The present inventions are directed to systems and methods of operating a circulating fluidized bed boiler. In one embodiment, the circulating fluidized bed boiler includes a circulating fluidized bed having a dense bed portion and a lower furnace portion. The dense bed portion of the circulating fluidized bed boiler is typically maintained below the stoichiometric ratio (fuel rich stage) and the lower furnace portion is typically maintained above the stoichiometric ratio (fuel lean stage), thereby reducing the formation of NOx. The circulating fluidized bed boiler may also include a reactant to reduce the emission of at least one combustion product in the flue gas. A plurality of secondary air injection devices are positioned downstream of the dense bed for providing mixing of the reactant and the flue gas in the furnace above the dense bed. Using the present inventions, the amount of reactant required for the reduction of the emission of the combustion product is reduced.

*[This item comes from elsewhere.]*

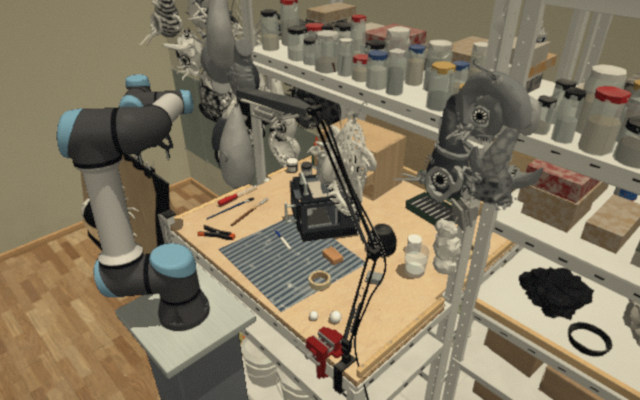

In a preferred embodiment, the reactant may include caustic, lime, limestone, fly ash, magnesium oxide, soda ash, sodium bicarbonate, sodium carbonate, double alkali, sodium alkali, and the calcite mineral group which includes calcite (CaCO3), gaspeite ({Ni, Mg, Fe}CO3), magnesite (MgCO3), otavite (CdCO3), rhodochrosite (MnCO3), siderite (FeCO3), smithsonite (ZnCO3), sphaerocobaltite (CoCO3), and mixtures thereof. Typically, the reactant is limestone.

In typical embodiments, the secondary air injection ports or devices are located in the lower furnace portion of the circulating fluidized bed boiler above the dense bed. Injection devices may have a variety of configurations. The secondary air injection devices may be asymmetrically positioned with respect to one another. The secondary air injection devices may be opposed inline or opposed staggered, or combinations thereof. In one embodiment, the secondary air injection devices are positioned between about 10 feet and 30 feet above the dense bed. The secondary air injection devices may be positioned at a height in the furnace above the dense bed, wherein the ratio of the exit column density to the density of the dense bed top is greater than about 0.6. Typically, the secondary air injection devices are positioned at a height in the furnace wherein the gas and particle density is less than about 165% of the exit gas column density.

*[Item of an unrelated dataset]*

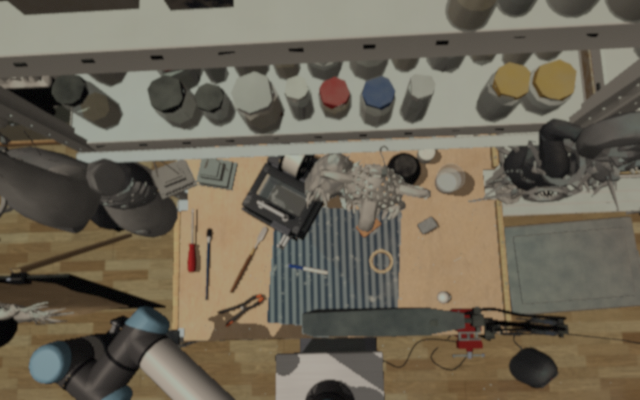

In many embodiments, the jet penetration of each secondary air injection port or device, when unopposed, is greater than about 50% of the furnace width. The jet stagnation pressure may be greater than about 15 inches of water above the furnace pressure, for example, about 30, about 40, about 50, about 60, or about 70 inches of water above the furnace pressure. In a typical embodiment, the jet stagnation pressure may be between about 15 inches and 40 inches of water above the furnace pressure. Preferably, the secondary air injection devices deliver between about 10% and 35% of the total air flow to the boiler.

Some embodiments may also include a return system including a separator for removing the carry over particles from the flue gas. The separator may be a cyclone separator. In an embodiment, the return system may also include a fines collector downstream from the separator. The fines collector may be a bag house or an electrostatic precipitator.

In another embodiment, the circulating fluidized bed boiler includes: (a) a circulating fluidized bed including: a dense bed portion; a lower furnace portion adjacent to the dense bed portion; and an upper furnace portion; (b) a reactant to reduce the emission of at least one combustion product in the flue gas; and (c) a plurality of secondary air injection devices downstream of the circulating fluidized bed for providing mixing of the reactant and the flue gas in the furnace above the dense bed, wherein the amount of reactant required for the reduction of the emission of the combustion product is reduced.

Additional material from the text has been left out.